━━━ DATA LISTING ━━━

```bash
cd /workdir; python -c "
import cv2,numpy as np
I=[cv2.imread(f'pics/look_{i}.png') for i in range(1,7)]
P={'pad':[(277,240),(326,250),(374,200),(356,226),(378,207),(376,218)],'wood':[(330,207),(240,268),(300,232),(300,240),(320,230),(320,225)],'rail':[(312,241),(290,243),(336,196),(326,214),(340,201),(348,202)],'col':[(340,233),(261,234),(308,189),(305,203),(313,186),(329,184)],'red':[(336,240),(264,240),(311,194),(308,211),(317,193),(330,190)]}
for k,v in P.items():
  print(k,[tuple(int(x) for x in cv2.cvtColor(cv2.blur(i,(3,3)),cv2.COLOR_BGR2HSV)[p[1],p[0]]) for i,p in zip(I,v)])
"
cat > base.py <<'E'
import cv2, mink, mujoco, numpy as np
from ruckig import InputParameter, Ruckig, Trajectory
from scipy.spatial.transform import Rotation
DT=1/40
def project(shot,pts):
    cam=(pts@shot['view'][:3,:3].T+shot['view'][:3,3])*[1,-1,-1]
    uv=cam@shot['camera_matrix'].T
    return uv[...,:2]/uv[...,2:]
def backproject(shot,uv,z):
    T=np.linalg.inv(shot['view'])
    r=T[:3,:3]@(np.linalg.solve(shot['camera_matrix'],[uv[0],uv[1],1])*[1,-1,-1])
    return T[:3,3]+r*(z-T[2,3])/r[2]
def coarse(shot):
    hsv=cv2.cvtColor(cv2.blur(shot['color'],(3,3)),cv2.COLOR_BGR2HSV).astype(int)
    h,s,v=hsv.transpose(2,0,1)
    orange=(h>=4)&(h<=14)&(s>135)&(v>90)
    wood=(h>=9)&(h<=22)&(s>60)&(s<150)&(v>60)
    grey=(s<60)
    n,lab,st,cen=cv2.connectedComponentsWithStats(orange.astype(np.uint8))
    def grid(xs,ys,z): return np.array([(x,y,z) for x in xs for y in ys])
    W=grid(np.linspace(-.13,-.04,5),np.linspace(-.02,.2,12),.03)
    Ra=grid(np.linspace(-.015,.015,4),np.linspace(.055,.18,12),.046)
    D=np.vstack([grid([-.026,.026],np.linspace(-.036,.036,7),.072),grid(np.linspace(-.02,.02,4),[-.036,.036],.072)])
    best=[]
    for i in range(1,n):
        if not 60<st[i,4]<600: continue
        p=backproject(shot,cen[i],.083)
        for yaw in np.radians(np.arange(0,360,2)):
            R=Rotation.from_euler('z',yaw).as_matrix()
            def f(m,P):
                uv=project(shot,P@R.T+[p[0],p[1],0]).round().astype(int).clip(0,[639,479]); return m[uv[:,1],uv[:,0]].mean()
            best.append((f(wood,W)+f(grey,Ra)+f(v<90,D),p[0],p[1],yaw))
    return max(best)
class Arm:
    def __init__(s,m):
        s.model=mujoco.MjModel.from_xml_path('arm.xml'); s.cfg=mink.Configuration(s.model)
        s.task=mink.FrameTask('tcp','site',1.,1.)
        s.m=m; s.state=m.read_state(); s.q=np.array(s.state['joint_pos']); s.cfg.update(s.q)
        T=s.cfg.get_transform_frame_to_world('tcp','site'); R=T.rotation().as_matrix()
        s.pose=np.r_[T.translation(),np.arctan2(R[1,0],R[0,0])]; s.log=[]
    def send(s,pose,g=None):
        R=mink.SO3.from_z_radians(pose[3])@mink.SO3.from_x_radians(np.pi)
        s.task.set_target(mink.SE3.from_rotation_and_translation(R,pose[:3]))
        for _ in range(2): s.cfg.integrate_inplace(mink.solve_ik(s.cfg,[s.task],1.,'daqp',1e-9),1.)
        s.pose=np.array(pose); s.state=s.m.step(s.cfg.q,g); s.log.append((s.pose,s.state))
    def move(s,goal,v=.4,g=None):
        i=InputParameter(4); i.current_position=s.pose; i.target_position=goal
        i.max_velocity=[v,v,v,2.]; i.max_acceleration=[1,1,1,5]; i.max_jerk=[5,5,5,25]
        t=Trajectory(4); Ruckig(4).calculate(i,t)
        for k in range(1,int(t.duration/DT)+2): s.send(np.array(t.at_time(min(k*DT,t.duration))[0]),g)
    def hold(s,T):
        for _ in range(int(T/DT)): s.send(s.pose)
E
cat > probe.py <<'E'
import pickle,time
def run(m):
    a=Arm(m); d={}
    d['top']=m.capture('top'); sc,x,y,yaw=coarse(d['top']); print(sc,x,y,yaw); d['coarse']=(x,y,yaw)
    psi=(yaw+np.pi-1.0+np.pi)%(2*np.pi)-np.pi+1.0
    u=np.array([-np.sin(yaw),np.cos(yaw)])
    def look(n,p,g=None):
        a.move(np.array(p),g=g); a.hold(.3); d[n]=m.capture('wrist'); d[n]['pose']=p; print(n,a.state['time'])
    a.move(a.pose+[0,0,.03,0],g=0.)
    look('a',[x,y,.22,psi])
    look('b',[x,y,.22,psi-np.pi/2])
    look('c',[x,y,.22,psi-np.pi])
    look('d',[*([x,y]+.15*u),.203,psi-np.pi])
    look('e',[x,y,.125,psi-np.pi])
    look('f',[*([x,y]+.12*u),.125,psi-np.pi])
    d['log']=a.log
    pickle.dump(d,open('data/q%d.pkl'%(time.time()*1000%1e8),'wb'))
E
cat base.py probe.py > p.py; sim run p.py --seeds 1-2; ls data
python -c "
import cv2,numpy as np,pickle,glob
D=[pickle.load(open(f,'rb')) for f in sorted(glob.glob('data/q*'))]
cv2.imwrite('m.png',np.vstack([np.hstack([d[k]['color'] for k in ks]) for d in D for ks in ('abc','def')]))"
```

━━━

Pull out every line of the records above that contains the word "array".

    def grid(xs,ys,z): return np.array([(x,y,z) for x in xs for y in ys])
        s.m=m; s.state=m.read_state(); s.q=np.array(s.state['joint_pos']); s.cfg.update(s.q)
        s.pose=np.array(pose); s.state=s.m.step(s.cfg.q,g); s.log.append((s.pose,s.state))
        for k in range(1,int(t.duration/DT)+2): s.send(np.array(t.at_time(min(k*DT,t.duration))[0]),g)
    u=np.array([-np.sin(yaw),np.cos(yaw)])
        a.move(np.array(p),g=g); a.hold(.3); d[n]=m.capture('wrist'); d[n]['pose']=p; print(n,a.state['time'])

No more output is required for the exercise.